Sunday, May 08, 2005

Buy Truth and Don't Sell It

I attend a Lutheran church, but it's one of those churches that has abandoned the standard lectionary. We only visit the standard texts for Christmas, Holy Week, Pentecost and sometimes Advent. Ordinarily this bothers me, especially when, for instance, Ascension Sunday is pre-empted by a Mother's Day celebration.

But today, I got a few surprise blessings in the deal.

The first was in the reading, which today was from Proverbs 23. I have the idea in my mind that the Biblical texts read in the liturgy should speak to us just as much as the sermon does, if not more so. I'm convinced that is their purpose in the liturgy. But in practice, I've rarely seen it happen that way, perhaps because of how thoroughly the sermon has usurped the role of the texts.

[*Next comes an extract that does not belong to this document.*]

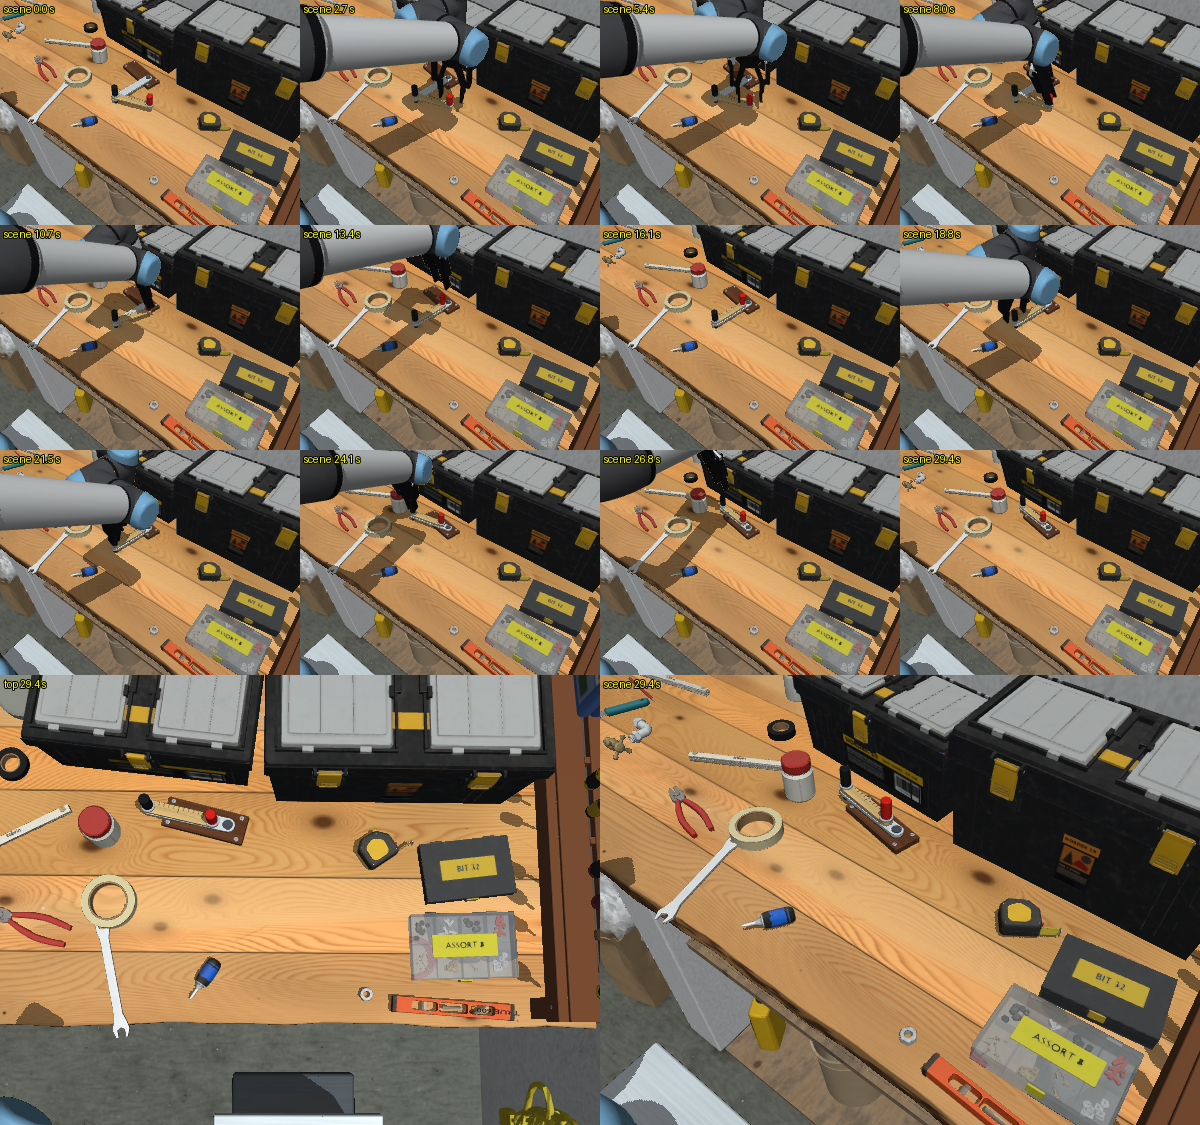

But today, the text spoke to me. As Psalm 23 was being read, one line took hold of me and captured my focus: "Buy truth and don't sell it." Maybe it will leave you cold. When I talked to my wife about it, she wasn't impressed. But it spoke to me. "Buy truth and don't sell it."

What it said to me was this: Truth is valuable. It is worth sacrificing for. We should do what we can to obtain truth. It's worth bending our rules to obtain it. We should seek it out. It's worth the cost. And conversly, we shouldn't be willing to part with truth. It's a treasured possession. Once we have it, we shouldn't let it go for anything.

The second blessing I received this morning was, I think, an illustration of this. As I said, our church was celebrating Mother's Day today. As part of the children's sermon, the children were given flowers to distribute to all the women in the congregation. While this was going on, one of our church's adminstrative assistants sang a song. What you should know about this woman is that she has dedicated her life to the service of the Church. So far as I know, she has always been single. The Church is her family.

There are a number of women like this in my church -- women who haven't chosen the "traditional" life of wife and mother, women who have, I believe, a vocation to the single life, women who give themselves completely to the rest of us.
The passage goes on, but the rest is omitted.